It’s Entirely Okay If You Don’t Go Home For Thanksgiving This Year

not going home for thanksgiving

Libby Ryan

The holidays come in a rush, with a whirlwind of travel expectations in addition to the gifts you have to buy. As soon as Halloween passes, you’re in the countdown to Thanksgiving, which quickly leads to the winter succession of celebrations. It’s a quick wind-up from binging on candy to traveling home twice in two months.

Unless you don’t.

There are so many reasons why it’s completely, absolutely okay not to make it home for Thanksgiving. It doesn’t mean you’re avoiding your family (and it’s also alright if you are). It doesn’t make you a holiday-hating grump (but if turkey isn’t your thing, that’s cool, too). It does mean you have other stuff going on, whether it’s a tight budget, a full travel schedule or other people to celebrate with.

Personally, I love my family and I don’t really care for turkey dinners, but this will be the third Thanksgiving since I moved away from my Midwestern home state that I’ll be missing the holiday. And if you’ve got any of the three rationals I use in my no RSVP up your sleeve, you can feel just as confident in choosing to skip your parents’ potatoes, turkey and pie.

If you can’t afford it…

During my first year living in New York City, I was scraping together rent every month. There was no way I could spring for a flight across the country. And my fellow intern and assistant friends were dealing with the same problem.

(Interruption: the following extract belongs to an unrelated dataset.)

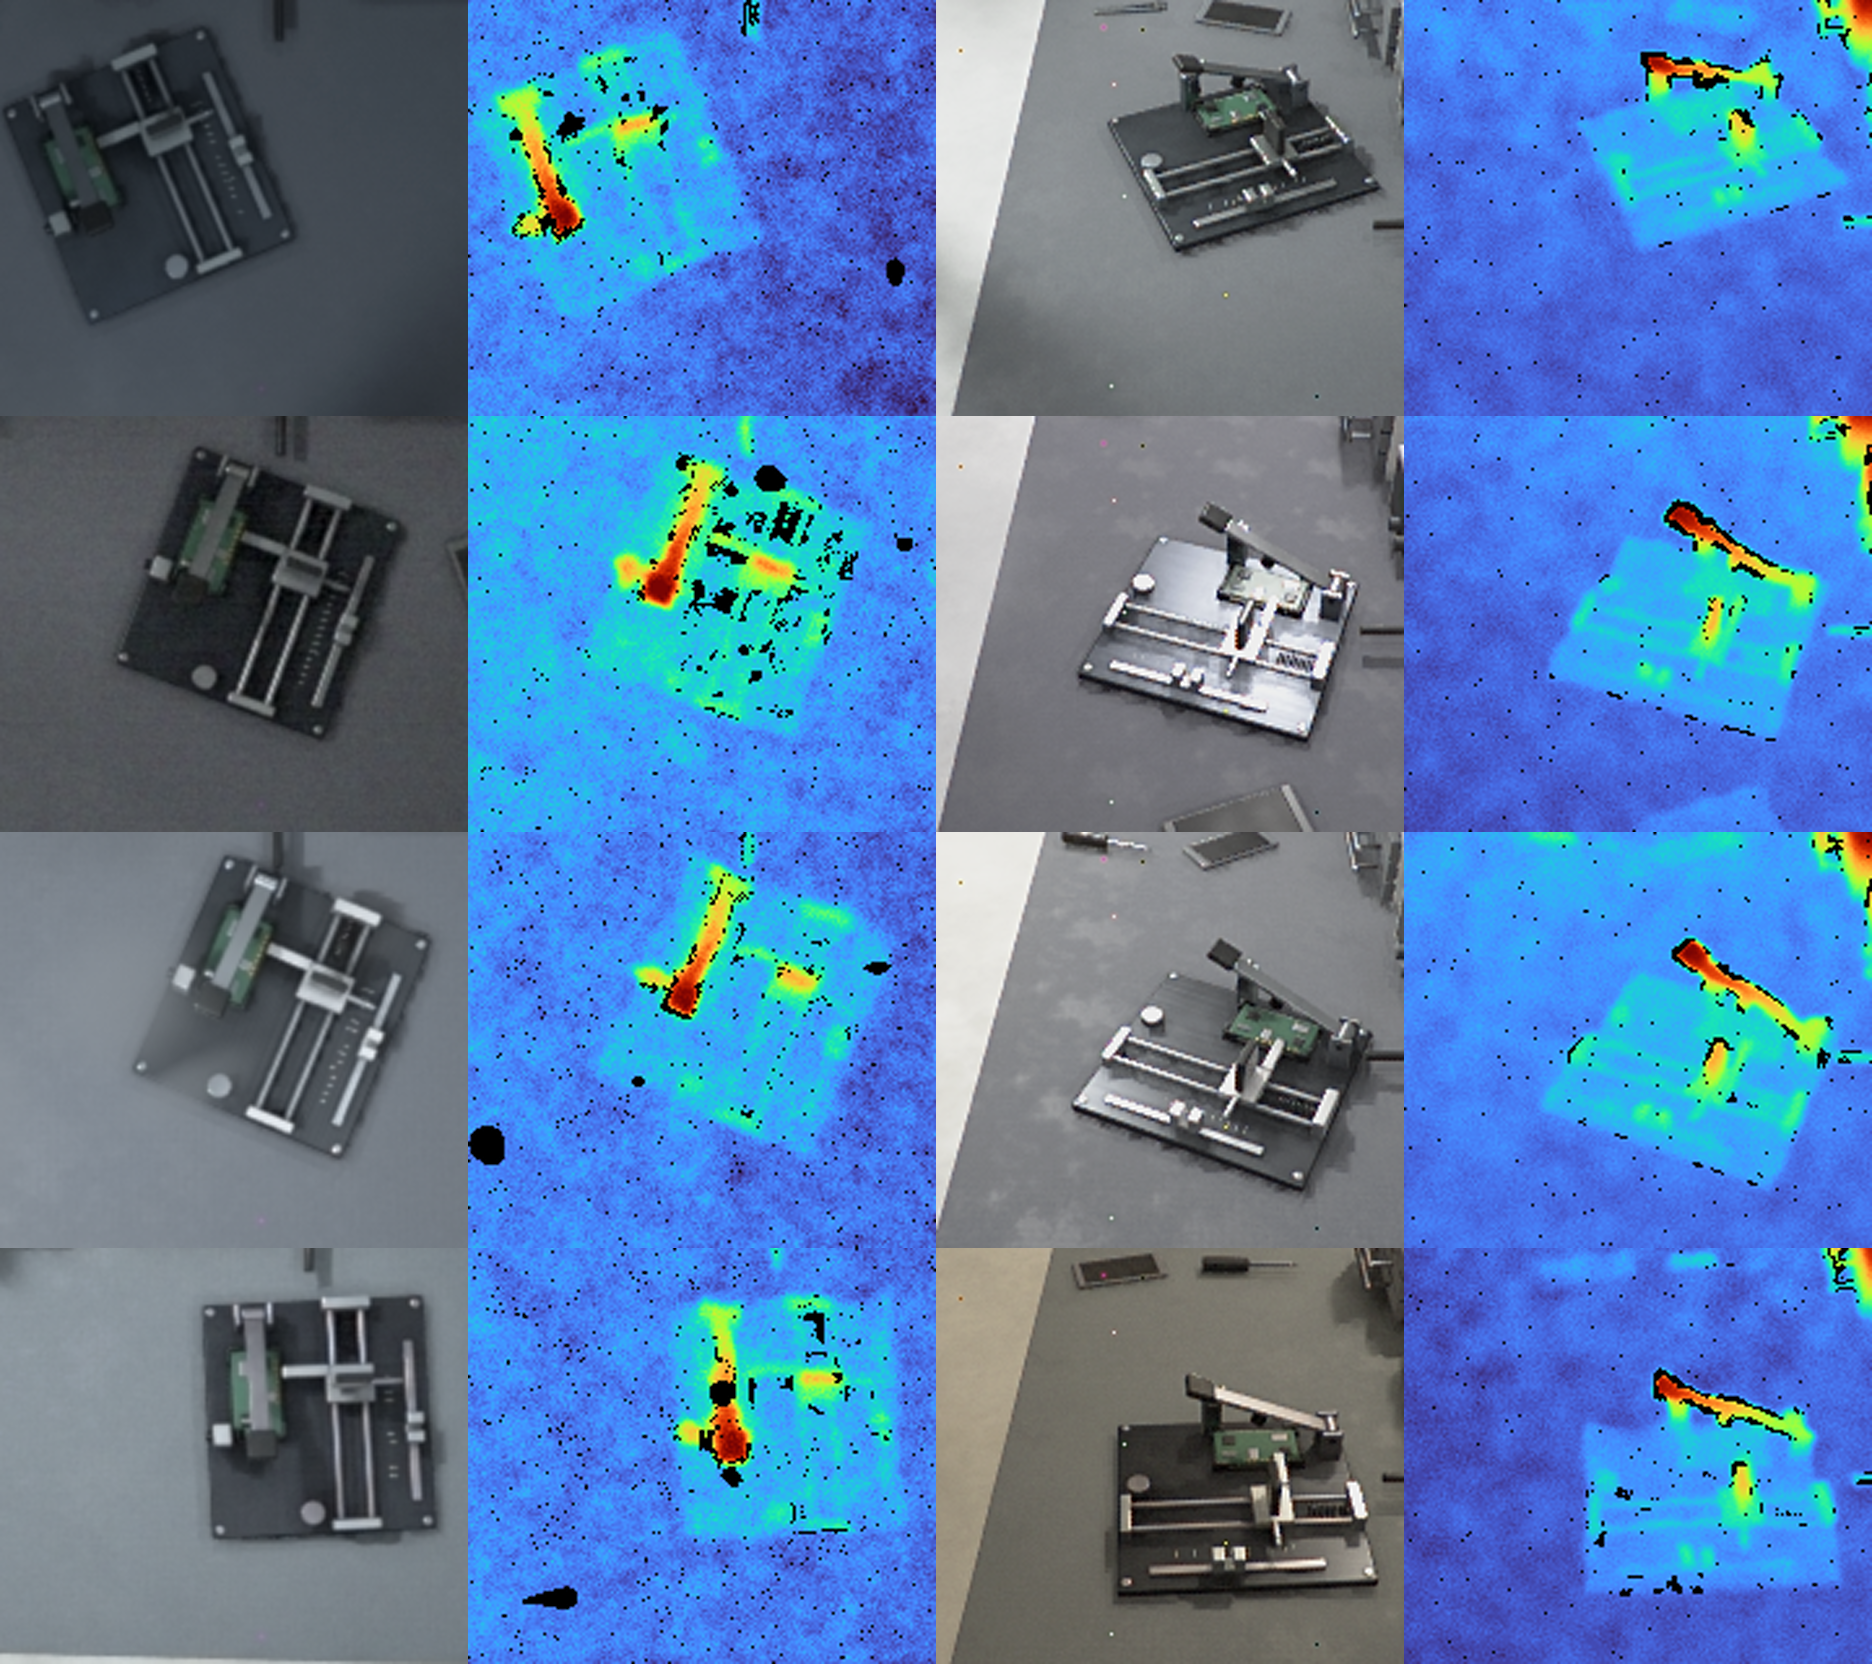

Holiday travel is expensive, sometimes terrifyingly so when you realize it’s two inflated priced tickets in two months. That can pinch your wallet further than is possible if you’re at the beginning of your career working with an entry-level salary. If your budget is a little tight, it’s okay if you have to opt out. It’s completely valid to choose groceries, rent or even a necessary new pair of boots.

For those eager to see their families but wary of paying exorbitant holiday travel prices, we suggest going home another time of year. If your family is really set on it, you could even bake a pumpkin pie in March when travel deals are a little kinder on your wallet.

not going home for thanksgiving

Libby Ryan

If you want to use those vacation days…

In July, I found the perfect flight deal — $500 roundtrip to Thailand. The only catch? The flight leaves the Saturday before Thanksgiving. So I called my family and told them that I’d bring them some souvenirs from Bangkok for Christmas but I’d miss this year’s Turkey Day.

Let’s be real: Vacation days are at a premium. So the Thursday and Friday around Thanksgiving (and sometimes an extra half day on Wednesday) are prime real estate for a trip over the long weekend. We get it if you want to venture out into the world for those five days. Bonus points if you get the fam to come along for the ride!

If you’ve made your own traditions…

The word “Friendsgiving” seems to have percolated up through the Twitterverse and other spheres of the internet around 2007, right when the first millennials were hitting their mid-twenties. And we, as a generation, have adopted the idea of eating turkey, potatoes and pie with our friends — our chosen family. Once Pinterest came around, we were sold on the idea of DIYing our own Thanksgivings in small apartments, sometimes without an actual dinner table.

No matter if you adore your family’s inside jokes or if you’re trying your hardest to avoid your racist, sexist Uncle Arnold’s commentary over sweet potatoes, it’s alright if you want to spend Thanksgiving with your friends instead. And for those of you who celebrate Friendsgiving the weekend before with the squad and find yourself riding solo on the third Thursday in November, make yourself a nice turkey, brie and apple grilled cheese, pour yourself a glass of spiked cider and queue up a nice binge-watch on Netflix.